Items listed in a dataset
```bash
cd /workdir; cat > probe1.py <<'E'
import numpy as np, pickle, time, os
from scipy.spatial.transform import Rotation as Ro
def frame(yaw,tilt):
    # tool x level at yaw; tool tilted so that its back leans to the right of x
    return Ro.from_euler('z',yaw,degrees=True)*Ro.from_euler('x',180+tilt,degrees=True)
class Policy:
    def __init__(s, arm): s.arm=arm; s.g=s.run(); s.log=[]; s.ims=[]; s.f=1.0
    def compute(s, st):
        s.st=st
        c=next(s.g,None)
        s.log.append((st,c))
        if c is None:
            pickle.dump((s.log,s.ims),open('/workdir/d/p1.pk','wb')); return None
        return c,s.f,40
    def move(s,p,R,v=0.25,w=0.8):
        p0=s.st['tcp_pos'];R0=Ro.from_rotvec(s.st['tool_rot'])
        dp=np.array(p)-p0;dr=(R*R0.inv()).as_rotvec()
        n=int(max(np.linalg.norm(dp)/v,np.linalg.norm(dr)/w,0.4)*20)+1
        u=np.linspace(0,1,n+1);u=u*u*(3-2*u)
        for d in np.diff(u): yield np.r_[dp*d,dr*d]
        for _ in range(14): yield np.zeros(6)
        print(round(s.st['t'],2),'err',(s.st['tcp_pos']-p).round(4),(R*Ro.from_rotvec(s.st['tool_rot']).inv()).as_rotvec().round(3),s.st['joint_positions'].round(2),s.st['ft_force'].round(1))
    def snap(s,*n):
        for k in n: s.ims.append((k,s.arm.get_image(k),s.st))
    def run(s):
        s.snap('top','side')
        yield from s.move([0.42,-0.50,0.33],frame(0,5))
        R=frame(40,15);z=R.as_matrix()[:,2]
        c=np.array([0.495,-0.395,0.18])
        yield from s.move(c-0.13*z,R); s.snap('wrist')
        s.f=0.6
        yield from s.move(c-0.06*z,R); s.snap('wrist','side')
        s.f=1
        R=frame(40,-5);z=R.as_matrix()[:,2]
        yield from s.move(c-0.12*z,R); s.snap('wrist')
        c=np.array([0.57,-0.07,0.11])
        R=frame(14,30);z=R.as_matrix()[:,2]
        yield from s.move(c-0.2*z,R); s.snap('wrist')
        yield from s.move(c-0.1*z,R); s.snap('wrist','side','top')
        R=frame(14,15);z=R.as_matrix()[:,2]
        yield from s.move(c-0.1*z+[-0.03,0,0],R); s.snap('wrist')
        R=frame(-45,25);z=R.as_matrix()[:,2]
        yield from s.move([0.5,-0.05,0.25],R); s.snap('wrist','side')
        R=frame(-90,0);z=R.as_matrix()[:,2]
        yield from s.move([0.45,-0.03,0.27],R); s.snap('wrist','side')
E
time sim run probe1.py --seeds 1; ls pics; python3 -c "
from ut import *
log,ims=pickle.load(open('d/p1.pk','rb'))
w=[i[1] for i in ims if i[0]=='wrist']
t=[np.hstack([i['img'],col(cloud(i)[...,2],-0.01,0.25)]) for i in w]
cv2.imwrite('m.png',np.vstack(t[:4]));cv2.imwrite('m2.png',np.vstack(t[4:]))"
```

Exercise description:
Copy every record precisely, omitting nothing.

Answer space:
```bash
cd /workdir; cat > probe1.py <<'E'
import numpy as np, pickle, time, os
from scipy.spatial.transform import Rotation as Ro
def frame(yaw,tilt):
    # tool x level at yaw; tool tilted so that its back leans to the right of x
    return Ro.from_euler('z',yaw,degrees=True)*Ro.from_euler('x',180+tilt,degrees=True)
class Policy:
    def __init__(s, arm): s.arm=arm; s.g=s.run(); s.log=[]; s.ims=[]; s.f=1.0
    def compute(s, st):
        s.st=st
        c=next(s.g,None)
        s.log.append((st,c))
        if c is None:
            pickle.dump((s.log,s.ims),open('/workdir/d/p1.pk','wb')); return None
        return c,s.f,40
    def move(s,p,R,v=0.25,w=0.8):
        p0=s.st['tcp_pos'];R0=Ro.from_rotvec(s.st['tool_rot'])
        dp=np.array(p)-p0;dr=(R*R0.inv()).as_rotvec()
        n=int(max(np.linalg.norm(dp)/v,np.linalg.norm(dr)/w,0.4)*20)+1
        u=np.linspace(0,1,n+1);u=u*u*(3-2*u)
        for d in np.diff(u): yield np.r_[dp*d,dr*d]
        for _ in range(14): yield np.zeros(6)
        print(round(s.st['t'],2),'err',(s.st['tcp_pos']-p).round(4),(R*Ro.from_rotvec(s.st['tool_rot']).inv()).as_rotvec().round(3),s.st['joint_positions'].round(2),s.st['ft_force'].round(1))
    def snap(s,*n):
        for k in n: s.ims.append((k,s.arm.get_image(k),s.st))
    def run(s):
        s.snap('top','side')
        yield from s.move([0.42,-0.50,0.33],frame(0,5))
        R=frame(40,15);z=R.as_matrix()[:,2]
        c=np.array([0.495,-0.395,0.18])
        yield from s.move(c-0.13*z,R); s.snap('wrist')
        s.f=0.6
        yield from s.move(c-0.06*z,R); s.snap('wrist','side')
        s.f=1
        R=frame(40,-5);z=R.as_matrix()[:,2]
        yield from s.move(c-0.12*z,R); s.snap('wrist')
        c=np.array([0.57,-0.07,0.11])
        R=frame(14,30);z=R.as_matrix()[:,2]
        yield from s.move(c-0.2*z,R); s.snap('wrist')
        yield from s.move(c-0.1*z,R); s.snap('wrist','side','top')
        R=frame(14,15);z=R.as_matrix()[:,2]
        yield from s.move(c-0.1*z+[-0.03,0,0],R); s.snap('wrist')
        R=frame(-45,25);z=R.as_matrix()[:,2]
        yield from s.move([0.5,-0.05,0.25],R); s.snap('wrist','side')
        R=frame(-90,0);z=R.as_matrix()[:,2]
        yield from s.move([0.45,-0.03,0.27],R); s.snap('wrist','side')
E
time sim run probe1.py --seeds 1; ls pics; python3 -c "
from ut import *
log,ims=pickle.load(open('d/p1.pk','rb'))
w=[i[1] for i in ims if i[0]=='wrist']
t=[np.hstack([i['img'],col(cloud(i)[...,2],-0.01,0.25)]) for i in w]
cv2.imwrite('m.png',np.vstack(t[:4]));cv2.imwrite('m2.png',np.vstack(t[4:]))"
```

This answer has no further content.